Prof. Lorberbaum has published a study of Hassidism as a model of Jewish religious revitalization in early modernity, Before Hassidism (Bialik Institute 2022). His work in first-order Jewish Theology, I Seek thy Countenance was published by Carmel, Bar-Ilan and the Hartman Institute (2021). He is author of Politics and the Limits of Law (Stanford 2001; Hebrew: 2006) and We are Dazzled by His Beauty (Hebrew, Ben Zvi Institute 2011). Together with Professors Michael Walzer of Princeton and Noam Zohar of Bar-Ilan he is a senior editor of the Jewish Political Tradition series (vol 1 “Authority,” Yale University Press 2000, Hebrew: 2007; vol. 2 “Membership,” Yale University Press 2003, Hebrew: 2018; vol. 3 “Community,” Yale University Press 2018).

Lilah Nethanel is an Israeli writer and scholar, and a Senior Lecturer in the Department of Literature at Bar-Ilan University. Her research focuses on the history of modern Hebrew and Yiddish literature. Together with Youval Shimoni, she edited David Vogel’s lost novel Wiener Romanze (Aufbau Verlag, 2013). Her recent publications include Hebraïsche Schreibkultur in Europa (Simon-Dubnow Institute, Vandenhoeck & Ruprecht, 2021) and an essay on the events of October 7th and the war, published in 7. Oktober: Stimmen aus Israel (Leo Baeck Institute & Suhrkamp).

Ilana Pardes is the Katharine Cornell Professor of Comparative Literature at the Hebrew University of Jerusalem. She is the author of Countertraditions in the Bible: A Feminist Approach (Harvard University Press, 1992), The Biography of Ancient Israel: National Narratives in the Bible (University of California Press, 2000), Melville’s Bibles (University of California, 2008); Agnon’s Moonstruck Lovers: The Song of Songs in Israeli Culture (The Samuel and Althea Stroum Lectures in Jewish Studies, University of Washington Press, 2013), The Song of Songs: A Biography (Lives of Great Religious Books, Princeton University Press, 2019) and Ruth: A Migrant’s TaleYale University Press, Jewish Lives series 2022).

Galili Shahar is a Professor of Comparative Literature at Tel Aviv University, the Marcel Reich-Ranicki Chair for German Literature, currently visiting professor at Humboldt University in Berlin. He teaches German, Jewish, Hebrew and Persian literatures. From 2013 to 2020 he served as the director of the Minerva Institute for German History at Tel Aviv University; 2020 to 2023 as the head of School of Cultural Studies. In 2020 he was appointed as the chairman of the Leo Baeck Institute for the Study of German-Jewish History and Culture in Jerusalem.
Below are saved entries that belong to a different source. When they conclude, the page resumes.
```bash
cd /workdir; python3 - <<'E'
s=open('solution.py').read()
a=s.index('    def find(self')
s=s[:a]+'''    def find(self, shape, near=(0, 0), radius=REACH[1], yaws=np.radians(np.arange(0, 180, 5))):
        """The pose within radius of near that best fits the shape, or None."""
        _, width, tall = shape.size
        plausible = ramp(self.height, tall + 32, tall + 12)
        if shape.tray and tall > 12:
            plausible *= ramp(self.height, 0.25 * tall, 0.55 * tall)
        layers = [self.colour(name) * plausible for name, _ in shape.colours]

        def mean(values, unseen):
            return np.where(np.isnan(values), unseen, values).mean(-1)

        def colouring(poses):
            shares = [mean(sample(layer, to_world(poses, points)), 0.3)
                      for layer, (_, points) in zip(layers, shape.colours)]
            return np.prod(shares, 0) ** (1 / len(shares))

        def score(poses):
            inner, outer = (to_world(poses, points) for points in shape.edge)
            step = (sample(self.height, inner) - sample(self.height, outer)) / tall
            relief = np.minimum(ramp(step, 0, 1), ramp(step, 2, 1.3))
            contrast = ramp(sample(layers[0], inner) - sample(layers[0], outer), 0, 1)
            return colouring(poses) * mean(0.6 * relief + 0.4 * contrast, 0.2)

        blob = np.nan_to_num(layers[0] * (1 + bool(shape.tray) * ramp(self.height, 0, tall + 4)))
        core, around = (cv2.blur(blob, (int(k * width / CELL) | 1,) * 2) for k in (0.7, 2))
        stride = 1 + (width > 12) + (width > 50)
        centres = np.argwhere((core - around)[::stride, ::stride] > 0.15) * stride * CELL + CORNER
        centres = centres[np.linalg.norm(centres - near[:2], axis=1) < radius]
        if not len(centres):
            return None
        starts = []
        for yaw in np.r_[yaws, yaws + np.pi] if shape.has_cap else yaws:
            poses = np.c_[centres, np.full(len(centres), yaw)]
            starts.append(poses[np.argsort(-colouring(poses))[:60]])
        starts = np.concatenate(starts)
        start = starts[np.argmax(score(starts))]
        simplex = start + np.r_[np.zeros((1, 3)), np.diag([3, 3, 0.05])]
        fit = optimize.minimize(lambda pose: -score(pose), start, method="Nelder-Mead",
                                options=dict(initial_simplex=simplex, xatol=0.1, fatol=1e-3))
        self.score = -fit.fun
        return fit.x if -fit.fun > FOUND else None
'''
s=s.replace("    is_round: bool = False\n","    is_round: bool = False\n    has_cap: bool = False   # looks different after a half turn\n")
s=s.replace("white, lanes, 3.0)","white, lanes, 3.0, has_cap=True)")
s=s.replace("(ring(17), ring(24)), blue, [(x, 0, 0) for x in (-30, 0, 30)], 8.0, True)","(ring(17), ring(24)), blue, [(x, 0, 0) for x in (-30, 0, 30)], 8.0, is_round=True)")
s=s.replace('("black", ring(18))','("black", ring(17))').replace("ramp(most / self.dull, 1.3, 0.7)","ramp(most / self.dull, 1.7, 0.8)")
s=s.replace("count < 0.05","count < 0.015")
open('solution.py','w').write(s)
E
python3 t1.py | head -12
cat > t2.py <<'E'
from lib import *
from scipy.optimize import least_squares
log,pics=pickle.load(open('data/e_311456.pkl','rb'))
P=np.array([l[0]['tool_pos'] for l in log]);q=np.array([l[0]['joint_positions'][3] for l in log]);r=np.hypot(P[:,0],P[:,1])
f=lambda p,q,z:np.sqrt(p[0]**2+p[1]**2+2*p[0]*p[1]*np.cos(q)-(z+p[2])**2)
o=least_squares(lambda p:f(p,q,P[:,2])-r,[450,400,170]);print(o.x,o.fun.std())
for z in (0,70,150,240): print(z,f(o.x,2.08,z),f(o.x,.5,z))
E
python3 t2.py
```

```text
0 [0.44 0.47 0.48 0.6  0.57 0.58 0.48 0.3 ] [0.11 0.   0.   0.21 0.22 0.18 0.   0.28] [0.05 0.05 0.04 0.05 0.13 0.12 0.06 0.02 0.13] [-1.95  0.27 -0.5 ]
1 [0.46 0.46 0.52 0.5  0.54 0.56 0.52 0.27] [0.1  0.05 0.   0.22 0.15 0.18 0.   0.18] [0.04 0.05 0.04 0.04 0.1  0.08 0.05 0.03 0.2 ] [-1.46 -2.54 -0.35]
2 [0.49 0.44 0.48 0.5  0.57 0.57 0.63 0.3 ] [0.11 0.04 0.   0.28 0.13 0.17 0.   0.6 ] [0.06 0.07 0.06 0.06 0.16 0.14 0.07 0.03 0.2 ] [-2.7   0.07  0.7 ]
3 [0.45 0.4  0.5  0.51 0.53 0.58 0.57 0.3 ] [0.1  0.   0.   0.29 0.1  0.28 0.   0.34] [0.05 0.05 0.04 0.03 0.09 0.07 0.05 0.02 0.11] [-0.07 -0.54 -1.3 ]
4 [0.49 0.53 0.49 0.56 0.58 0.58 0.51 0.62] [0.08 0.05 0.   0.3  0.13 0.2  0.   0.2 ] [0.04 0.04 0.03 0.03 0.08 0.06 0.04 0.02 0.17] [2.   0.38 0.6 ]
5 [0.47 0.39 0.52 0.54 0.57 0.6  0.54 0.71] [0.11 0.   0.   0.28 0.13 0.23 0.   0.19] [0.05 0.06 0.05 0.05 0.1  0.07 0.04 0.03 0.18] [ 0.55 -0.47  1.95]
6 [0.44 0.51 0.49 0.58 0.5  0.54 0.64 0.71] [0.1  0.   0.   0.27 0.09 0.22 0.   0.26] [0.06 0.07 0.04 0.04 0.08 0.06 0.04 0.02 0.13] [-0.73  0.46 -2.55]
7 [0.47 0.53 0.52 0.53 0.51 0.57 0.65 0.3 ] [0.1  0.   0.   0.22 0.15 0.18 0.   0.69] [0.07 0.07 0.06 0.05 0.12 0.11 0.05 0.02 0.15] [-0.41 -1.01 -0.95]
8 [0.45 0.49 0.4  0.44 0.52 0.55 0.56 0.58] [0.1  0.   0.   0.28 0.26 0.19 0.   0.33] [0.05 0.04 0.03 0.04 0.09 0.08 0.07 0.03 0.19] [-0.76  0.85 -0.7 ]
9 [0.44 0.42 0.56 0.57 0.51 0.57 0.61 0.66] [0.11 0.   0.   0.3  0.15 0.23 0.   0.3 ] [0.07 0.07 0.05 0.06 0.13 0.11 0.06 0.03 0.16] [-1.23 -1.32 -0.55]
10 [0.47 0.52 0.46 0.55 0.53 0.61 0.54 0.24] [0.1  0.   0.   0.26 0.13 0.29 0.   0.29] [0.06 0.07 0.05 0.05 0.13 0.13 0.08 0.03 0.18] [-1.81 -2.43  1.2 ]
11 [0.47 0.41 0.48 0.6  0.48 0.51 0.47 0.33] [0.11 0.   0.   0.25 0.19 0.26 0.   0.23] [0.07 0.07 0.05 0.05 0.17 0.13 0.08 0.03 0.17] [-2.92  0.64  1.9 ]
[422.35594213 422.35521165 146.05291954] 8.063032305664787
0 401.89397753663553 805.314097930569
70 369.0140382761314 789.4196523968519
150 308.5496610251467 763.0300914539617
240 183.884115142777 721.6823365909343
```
Vered Karti Shemtov teaches Hebrew and comparative literature in the Department of Comparative Literature at Stanford University. She serves as the current Faculty Director of the Taube Center for Jewish Studies and is the founder and Editor-in-Chief of “Dibur“, a peer-reviewed journal. She has participated, edited and co-edited several collections of essays, including Form, Rethinking the Representation of Speech in Literature, History and Responsibility After 1948, Vision of the future in literature, with Charlotte Elisheva Fonrobert —who is also here—Jewish Conceptions and Practices of Space and many more. Her work presented here is part of an ongoing collaboration with Uri Cohen on the Books of Samuel.
Shemtov’s publications also include the book Changing Rhythms: Towards a Theory of Prosody in Cultural Context. She is currently working on a book exploring the concept of poetic rage.